С сияющей победной улыбкой в их ряды входит Дуся, появившаяся из своей комнаты. Она цветет.
— А-а! Хорошо, что пришла! — приветствует ее Нюрка.
Я замечаю, что пребывание Нюрки в заместителях домоуправа превратило ее в другого человека: голос звучит уверенно, прежняя привычная наглость затушевывается той властностью, которая появляется у людей, осознающих свою реальную силу.
— Так вот что! Повторяю: чтобы завтра же этого не было! Кто — за? Помните, что у нас демократия!
Не давая ей договорить фразу, все одновременно вскидывают руки. При этом взгляд Кац становится еще тоскливее.
— Народ сказал свое слово! Я даю вам сутки сроку. Завтра же в это — время я приду проверить! — И Нюрка протягивает маме бумагу.
Под торжествующим взглядом Дуси мама, склонив голову, расписывается. Топая, они уходят, и я слышу, как Феофаниха громко спрашивает:
— Что же, божье-то и на кухне теперь запретили?

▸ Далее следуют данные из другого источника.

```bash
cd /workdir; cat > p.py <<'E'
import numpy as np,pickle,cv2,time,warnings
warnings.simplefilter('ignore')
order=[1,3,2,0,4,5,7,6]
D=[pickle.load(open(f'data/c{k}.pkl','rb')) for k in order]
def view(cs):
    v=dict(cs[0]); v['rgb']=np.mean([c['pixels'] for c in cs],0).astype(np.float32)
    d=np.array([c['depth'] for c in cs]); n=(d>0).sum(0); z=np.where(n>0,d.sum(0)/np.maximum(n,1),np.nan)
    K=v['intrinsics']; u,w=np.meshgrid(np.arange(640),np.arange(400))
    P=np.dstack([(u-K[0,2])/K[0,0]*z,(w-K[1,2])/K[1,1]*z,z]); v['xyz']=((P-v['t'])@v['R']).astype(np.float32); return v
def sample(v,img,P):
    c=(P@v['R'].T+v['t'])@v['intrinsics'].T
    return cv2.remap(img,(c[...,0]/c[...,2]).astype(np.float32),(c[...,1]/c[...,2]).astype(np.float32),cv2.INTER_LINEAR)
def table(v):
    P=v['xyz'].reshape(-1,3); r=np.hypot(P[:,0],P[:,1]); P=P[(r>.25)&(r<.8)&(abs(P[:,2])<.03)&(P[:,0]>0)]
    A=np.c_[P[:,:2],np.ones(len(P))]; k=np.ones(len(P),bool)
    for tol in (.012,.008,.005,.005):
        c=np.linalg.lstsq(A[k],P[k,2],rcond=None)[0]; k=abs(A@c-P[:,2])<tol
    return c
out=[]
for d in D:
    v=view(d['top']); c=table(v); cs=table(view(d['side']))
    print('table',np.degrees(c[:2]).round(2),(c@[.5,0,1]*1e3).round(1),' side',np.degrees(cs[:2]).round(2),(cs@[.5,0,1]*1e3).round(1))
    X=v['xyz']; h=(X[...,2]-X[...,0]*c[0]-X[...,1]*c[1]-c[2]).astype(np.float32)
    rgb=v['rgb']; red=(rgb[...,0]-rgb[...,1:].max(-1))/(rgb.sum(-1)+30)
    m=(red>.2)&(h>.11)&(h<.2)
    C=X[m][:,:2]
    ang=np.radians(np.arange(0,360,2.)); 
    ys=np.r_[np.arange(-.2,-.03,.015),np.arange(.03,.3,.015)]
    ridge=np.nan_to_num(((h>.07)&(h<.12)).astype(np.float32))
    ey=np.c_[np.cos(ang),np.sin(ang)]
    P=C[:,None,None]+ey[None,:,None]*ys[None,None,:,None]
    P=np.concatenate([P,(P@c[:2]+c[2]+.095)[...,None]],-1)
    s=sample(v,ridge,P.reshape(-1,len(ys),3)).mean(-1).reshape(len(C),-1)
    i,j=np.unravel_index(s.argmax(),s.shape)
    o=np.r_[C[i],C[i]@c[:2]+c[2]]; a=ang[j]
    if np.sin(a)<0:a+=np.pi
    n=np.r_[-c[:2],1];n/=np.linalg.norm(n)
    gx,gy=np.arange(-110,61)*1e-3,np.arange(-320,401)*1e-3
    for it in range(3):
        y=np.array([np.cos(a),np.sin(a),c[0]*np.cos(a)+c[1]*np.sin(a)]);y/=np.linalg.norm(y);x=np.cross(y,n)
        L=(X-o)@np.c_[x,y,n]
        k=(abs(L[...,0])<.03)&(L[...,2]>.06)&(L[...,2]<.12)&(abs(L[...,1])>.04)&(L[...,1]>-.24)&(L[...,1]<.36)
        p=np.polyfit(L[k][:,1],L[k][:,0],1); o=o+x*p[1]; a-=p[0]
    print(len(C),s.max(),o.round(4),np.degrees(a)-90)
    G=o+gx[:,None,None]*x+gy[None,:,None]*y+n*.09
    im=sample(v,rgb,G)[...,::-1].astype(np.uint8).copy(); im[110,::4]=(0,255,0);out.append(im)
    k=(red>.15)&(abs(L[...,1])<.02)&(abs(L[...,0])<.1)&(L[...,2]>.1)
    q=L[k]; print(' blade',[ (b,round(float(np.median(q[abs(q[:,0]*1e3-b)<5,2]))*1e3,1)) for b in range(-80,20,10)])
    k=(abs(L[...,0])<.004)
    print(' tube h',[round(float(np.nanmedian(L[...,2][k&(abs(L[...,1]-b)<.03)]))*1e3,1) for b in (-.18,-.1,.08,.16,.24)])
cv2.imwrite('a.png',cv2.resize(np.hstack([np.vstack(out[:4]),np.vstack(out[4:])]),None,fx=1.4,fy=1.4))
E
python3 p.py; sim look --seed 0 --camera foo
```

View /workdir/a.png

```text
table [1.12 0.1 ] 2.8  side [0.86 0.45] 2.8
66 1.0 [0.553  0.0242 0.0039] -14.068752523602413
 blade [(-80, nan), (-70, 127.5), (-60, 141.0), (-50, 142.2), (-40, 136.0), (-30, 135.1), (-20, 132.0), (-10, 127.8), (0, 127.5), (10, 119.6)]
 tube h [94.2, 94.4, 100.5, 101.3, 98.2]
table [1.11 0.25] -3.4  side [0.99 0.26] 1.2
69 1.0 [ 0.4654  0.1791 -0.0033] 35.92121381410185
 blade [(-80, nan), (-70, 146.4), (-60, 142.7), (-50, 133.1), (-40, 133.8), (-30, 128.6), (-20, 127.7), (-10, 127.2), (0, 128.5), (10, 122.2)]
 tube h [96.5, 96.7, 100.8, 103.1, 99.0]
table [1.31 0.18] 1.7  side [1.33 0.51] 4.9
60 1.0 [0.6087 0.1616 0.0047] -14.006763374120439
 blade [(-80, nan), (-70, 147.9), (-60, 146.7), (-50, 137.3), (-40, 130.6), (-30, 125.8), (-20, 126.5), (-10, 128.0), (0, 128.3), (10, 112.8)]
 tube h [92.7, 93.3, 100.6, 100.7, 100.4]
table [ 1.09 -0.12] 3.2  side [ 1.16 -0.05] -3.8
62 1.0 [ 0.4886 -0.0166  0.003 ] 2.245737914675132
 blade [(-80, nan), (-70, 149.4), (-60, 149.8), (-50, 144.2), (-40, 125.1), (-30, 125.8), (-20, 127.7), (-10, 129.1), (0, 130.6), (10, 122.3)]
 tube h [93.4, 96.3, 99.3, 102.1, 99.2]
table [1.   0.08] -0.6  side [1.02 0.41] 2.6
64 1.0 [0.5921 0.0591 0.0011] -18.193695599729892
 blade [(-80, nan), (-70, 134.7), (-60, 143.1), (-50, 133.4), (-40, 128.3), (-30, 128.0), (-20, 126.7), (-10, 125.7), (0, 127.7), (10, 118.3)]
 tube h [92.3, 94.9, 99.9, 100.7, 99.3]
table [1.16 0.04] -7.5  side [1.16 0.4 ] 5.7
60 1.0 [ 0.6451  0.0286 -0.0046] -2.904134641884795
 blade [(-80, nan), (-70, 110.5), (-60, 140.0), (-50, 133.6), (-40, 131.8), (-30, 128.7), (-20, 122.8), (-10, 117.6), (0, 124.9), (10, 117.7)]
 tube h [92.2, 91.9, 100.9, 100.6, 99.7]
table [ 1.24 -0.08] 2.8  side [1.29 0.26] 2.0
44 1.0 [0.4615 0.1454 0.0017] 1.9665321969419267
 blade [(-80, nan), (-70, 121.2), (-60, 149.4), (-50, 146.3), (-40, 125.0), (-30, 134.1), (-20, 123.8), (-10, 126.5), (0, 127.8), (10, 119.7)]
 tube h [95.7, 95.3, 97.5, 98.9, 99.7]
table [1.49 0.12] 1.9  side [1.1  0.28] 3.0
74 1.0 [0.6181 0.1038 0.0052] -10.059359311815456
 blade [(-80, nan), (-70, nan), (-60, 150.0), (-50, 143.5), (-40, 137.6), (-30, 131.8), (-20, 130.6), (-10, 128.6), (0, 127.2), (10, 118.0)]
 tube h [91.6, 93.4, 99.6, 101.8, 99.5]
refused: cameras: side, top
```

— Тьфу! Дура! — отвечает ей Робинзон.
Феофаниха снова украдкой крестит лоб, идя вслед за мужем; Кац бросает на маму такой взгляд, что кажется, она хочет пожать маме руку и сказать «крепитесь» или что-то в этом роде, а Дуся спрашивает:
— Что, поняли теперь, что и для вас законы писаны? Мама смотрит, не отвечая, на дверь кладовки, где Адам и Ева стоят в раю…
— Пойдем, мама.
Она подает мне холодную как лед руку, и мы уходим.
XX
Войдя в комнату, мама встряхивает головой, как бы отгоняя от себя мрачные мысли, и говорит:
— Надо открыть банку с молоком. Сейчас нам всем нужен горячий чай. Пойди на кухню, — просит она меня, — я отнесла молоко туда.
Я каменею.
— Мама! Разве можно?!
Я бегу на кухню. Смотрю на стол. Он пуст. На блюдце, стоящем посредине стола, тонкий круглый след от банки… банки со сгущенным американским молоком, подаренной нам Аркадием Аркадьевичем.
Шаги. Мама входит и смотрит на стол, потом на меня.
— Мама…
— Молчи, молчи… И ничего не говори брату!
Она прислоняется к косяку дверей и закрывает лицо руками.
— Боже! — шепчет она. — Боже! Какие ужасные люди!
— Не плачь, мама!
Но она плачет, плачет моя милая, единственная, дорогая мама… И я не могу ее утешить, не могу защитить!
— Тише, — просит она сквозь слезы, — тише… Мы не одни.